In Ukraine, the process unfolded in real-time during the ongoing war. We worked through nightly bombings and air raid sirens—conditions that mirrored the children’s daily reality. Their participation was not abstract or distant; it was immediate, shaped by lived fear and constant disruption. Even as we built sets amidst the destruction, their lives were still unfolding within the war’s grip.
This body of work is, at its core, an anti-war statement. But more than that, it is a testimony to the psychological resilience of children who have had their childhoods interrupted, distorted, or erased by conflict. It aims to shift the viewer’s focus—from the visible devastation of war to its silent, long-lasting emotional toll.
This generation is suffering in ways many cannot fully comprehend. Children are being displaced, orphaned, and forced to live with the invisible weight of trauma. They are often the least responsible for war, and yet they carry its deepest scars. Through this project, I aim to use photography as a form of healing and expression—giving children a language for pain that often defies words.
The images are collaborative, not extractive. They center the child's perspective—reframing them not as passive victims but as co-authors of their own narratives. The therapeutic process is embedded into the visual language of the series, offering not just representation but recognition. Each photograph is a constructed act of reclamation: of story, of self, of the imagination’s enduring power even in the most shattered circumstances.
These moments—however fleeting—of joy, symbolism, or surreal logic reveal the deep humanity of children in war zones. They hold onto memories of those they've lost.

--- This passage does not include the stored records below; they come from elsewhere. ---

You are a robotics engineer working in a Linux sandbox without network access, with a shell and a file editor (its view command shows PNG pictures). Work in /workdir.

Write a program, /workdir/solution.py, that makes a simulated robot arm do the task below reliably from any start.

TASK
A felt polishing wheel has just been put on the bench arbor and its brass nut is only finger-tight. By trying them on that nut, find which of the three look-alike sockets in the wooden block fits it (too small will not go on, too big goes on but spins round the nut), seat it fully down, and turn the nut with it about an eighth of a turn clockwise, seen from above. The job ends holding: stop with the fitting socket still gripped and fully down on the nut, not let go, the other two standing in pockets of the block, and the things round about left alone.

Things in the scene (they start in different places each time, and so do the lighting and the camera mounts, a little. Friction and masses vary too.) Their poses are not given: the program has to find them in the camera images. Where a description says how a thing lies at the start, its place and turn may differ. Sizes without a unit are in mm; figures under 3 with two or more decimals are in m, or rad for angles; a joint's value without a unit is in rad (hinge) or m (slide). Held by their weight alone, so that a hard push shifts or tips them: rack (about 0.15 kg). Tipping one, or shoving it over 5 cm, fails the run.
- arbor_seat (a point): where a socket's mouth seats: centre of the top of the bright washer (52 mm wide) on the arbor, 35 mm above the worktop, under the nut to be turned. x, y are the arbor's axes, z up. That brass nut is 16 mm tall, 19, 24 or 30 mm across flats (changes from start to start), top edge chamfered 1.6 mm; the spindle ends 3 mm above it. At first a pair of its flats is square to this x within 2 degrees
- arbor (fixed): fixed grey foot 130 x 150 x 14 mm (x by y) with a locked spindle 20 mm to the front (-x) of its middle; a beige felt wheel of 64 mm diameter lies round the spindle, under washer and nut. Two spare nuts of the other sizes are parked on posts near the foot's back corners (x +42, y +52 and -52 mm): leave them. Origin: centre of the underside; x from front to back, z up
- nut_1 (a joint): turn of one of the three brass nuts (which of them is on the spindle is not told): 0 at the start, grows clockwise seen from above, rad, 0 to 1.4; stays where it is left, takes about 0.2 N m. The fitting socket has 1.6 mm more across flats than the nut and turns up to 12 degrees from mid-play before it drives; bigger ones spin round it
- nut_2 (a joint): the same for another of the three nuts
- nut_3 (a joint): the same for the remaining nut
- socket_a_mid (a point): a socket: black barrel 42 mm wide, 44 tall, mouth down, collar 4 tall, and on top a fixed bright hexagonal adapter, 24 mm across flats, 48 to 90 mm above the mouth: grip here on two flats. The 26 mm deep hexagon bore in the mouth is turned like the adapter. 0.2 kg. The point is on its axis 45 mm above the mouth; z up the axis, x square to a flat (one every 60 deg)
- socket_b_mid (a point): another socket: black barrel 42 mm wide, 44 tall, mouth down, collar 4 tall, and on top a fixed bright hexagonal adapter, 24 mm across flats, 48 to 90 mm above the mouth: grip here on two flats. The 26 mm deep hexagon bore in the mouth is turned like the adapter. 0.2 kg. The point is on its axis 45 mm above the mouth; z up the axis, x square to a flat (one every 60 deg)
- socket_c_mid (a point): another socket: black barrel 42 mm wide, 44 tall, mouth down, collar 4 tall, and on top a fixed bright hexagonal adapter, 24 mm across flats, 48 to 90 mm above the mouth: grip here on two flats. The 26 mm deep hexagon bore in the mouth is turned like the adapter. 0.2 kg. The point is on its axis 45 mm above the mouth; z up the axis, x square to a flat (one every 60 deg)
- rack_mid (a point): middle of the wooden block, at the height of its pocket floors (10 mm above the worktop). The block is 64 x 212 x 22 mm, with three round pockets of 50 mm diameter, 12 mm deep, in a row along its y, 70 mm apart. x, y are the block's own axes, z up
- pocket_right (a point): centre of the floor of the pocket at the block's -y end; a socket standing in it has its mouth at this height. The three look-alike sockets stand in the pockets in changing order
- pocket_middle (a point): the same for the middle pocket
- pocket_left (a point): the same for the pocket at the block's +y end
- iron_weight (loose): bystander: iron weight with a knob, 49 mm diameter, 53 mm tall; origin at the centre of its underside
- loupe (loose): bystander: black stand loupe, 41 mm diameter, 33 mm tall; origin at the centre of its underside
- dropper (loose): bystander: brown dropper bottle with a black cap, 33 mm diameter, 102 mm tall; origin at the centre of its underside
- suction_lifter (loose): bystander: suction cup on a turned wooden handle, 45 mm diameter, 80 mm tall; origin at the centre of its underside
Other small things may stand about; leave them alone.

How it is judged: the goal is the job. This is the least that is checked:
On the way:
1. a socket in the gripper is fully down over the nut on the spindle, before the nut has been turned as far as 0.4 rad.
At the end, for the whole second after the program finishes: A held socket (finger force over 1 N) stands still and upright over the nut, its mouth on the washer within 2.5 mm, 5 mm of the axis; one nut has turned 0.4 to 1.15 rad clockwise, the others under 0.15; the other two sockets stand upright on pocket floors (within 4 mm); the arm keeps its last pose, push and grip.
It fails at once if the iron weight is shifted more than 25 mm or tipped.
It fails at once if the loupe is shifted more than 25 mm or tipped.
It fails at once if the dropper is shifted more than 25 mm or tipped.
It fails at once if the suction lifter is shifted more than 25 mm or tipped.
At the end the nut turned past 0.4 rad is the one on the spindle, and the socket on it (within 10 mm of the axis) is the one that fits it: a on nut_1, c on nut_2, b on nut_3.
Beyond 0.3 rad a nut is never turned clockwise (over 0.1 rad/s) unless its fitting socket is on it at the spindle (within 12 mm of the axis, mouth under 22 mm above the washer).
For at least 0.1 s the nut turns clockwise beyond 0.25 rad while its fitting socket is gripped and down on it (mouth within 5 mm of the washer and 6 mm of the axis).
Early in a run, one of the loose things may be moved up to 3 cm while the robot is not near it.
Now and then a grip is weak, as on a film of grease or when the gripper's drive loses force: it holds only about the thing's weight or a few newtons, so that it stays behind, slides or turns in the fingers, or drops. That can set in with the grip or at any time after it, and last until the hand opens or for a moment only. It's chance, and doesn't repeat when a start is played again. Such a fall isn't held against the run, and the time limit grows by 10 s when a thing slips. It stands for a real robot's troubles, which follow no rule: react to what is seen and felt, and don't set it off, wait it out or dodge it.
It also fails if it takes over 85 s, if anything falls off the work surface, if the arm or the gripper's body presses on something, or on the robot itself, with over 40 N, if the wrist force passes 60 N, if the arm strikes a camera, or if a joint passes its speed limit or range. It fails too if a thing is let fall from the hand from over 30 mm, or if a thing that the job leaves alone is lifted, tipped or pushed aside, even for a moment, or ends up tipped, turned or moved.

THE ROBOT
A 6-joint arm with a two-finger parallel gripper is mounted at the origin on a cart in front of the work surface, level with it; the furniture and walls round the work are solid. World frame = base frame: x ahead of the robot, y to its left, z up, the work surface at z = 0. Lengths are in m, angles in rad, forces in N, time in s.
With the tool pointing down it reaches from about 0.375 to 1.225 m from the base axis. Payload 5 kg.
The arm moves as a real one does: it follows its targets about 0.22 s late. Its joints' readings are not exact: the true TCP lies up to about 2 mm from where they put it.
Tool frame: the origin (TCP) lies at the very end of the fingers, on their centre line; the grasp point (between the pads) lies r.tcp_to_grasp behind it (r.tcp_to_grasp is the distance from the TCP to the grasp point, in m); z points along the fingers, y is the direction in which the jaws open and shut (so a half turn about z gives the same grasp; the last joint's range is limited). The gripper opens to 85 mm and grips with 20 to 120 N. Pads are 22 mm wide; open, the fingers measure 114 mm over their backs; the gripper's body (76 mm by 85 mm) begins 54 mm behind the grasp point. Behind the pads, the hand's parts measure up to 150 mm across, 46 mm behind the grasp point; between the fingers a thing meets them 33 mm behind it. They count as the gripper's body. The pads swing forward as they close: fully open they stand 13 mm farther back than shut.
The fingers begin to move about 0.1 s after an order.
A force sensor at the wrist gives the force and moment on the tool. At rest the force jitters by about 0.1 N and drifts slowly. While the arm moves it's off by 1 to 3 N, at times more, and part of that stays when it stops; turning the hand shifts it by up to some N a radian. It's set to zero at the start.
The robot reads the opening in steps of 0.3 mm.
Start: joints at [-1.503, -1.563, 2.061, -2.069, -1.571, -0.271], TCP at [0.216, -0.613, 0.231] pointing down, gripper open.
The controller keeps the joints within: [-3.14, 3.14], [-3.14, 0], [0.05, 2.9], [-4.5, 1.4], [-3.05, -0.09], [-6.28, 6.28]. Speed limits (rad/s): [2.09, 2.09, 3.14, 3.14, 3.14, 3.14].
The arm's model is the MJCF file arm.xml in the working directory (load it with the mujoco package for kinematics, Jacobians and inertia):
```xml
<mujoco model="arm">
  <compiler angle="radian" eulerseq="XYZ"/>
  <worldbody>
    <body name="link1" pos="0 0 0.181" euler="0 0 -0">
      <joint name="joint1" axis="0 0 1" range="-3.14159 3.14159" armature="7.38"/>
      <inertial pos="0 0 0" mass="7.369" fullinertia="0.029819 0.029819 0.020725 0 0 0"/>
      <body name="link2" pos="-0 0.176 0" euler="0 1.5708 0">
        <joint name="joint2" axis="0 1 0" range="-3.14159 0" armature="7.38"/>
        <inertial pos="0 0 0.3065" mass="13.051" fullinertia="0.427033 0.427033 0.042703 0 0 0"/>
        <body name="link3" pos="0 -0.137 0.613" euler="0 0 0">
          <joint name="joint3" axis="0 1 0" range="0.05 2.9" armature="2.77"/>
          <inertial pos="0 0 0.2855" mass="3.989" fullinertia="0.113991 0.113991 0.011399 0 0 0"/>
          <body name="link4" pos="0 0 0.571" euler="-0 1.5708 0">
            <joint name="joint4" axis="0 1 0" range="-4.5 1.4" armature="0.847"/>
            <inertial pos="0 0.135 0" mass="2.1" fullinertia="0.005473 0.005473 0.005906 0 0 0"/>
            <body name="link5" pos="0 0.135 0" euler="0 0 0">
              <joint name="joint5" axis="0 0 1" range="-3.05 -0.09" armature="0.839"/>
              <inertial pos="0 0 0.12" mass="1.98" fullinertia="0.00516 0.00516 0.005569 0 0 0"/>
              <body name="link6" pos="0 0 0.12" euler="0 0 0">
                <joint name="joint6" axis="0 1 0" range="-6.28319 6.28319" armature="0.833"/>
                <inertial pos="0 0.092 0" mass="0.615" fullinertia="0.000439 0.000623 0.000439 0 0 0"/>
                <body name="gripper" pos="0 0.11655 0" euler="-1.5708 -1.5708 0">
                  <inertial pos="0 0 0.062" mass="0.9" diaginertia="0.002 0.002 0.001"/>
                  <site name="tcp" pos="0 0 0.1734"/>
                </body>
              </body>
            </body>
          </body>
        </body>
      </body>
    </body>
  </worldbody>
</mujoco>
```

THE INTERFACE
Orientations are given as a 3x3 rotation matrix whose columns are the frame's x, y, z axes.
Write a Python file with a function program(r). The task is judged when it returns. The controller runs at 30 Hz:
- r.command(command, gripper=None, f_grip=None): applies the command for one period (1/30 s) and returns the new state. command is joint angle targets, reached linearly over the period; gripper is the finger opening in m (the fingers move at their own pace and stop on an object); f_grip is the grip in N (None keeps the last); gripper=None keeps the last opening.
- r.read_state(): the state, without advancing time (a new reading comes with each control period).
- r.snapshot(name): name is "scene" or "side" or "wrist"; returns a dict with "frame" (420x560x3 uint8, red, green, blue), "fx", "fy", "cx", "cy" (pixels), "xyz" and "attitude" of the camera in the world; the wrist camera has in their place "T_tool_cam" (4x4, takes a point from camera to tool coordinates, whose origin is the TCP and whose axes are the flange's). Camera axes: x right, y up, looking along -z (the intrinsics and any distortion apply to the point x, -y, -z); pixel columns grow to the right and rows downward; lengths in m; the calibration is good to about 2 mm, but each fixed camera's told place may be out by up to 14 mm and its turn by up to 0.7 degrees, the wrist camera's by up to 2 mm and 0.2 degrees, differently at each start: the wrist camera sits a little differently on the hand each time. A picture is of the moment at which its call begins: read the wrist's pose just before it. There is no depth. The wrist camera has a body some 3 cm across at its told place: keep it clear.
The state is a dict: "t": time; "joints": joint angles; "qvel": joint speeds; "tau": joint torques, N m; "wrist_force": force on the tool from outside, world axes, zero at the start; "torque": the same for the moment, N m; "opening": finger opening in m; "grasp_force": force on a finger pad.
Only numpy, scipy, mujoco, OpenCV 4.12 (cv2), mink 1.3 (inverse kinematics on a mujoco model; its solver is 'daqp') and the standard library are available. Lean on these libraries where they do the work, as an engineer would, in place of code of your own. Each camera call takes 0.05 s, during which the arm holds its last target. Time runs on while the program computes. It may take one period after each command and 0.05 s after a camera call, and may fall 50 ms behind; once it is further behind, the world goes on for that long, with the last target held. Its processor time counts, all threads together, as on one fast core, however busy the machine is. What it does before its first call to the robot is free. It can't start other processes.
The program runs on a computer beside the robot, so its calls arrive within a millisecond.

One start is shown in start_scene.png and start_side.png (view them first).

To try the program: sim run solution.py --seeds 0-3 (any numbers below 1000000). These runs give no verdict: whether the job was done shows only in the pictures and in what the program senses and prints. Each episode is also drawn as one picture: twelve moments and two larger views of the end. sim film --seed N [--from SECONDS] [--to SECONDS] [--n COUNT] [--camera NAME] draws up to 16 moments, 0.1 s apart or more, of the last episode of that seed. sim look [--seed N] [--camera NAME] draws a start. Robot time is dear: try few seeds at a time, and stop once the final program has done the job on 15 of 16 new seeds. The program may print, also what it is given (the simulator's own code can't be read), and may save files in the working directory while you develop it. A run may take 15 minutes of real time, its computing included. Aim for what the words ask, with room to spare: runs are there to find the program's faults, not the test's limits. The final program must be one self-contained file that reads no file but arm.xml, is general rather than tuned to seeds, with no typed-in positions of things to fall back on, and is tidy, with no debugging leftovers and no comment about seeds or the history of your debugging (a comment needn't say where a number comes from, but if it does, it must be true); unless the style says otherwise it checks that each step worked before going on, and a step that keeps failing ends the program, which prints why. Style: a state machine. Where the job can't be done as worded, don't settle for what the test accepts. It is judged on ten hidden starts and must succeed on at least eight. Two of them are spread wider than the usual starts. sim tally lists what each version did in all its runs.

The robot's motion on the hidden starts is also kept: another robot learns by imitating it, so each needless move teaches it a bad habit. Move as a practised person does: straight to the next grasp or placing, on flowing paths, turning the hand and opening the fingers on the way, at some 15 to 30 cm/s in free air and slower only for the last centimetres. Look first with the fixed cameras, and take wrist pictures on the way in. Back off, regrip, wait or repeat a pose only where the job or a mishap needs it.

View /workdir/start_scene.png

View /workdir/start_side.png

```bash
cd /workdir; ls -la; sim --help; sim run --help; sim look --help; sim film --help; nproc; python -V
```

They invent new worlds when the real one fails them. And in doing so, they remind us that even amidst destruction, the human spirit adapts, dreams, and survives.
This project invites the viewer to look beyond headlines and body counts—to see war not only as a geopolitical crisis, but as an emotional and psychological rupture in the lives of the young. How does a child rebuild meaning when everything around them is broken? What does survival look like?
By merging therapeutic dialogue with visual storytelling, this work offers a new way to witness conflict—one rooted in empathy, intimacy, and imagination. In a world that often silences or simplifies the experience of war’s youngest victims, this project seeks to amplify their emotional realities. It turns trauma into image, and image into a space where healing can begin.
Ultimately, this series is not about war itself—but about the human capacity to endure it. It is about how children survive through creation. How they build invisible worlds to hold onto something beautiful, even when the world outside offers none. It is about the architecture of the mind under siege, and the quiet, defiant spaces children carve out for themselves—where they are still whole, still powerful, still alive.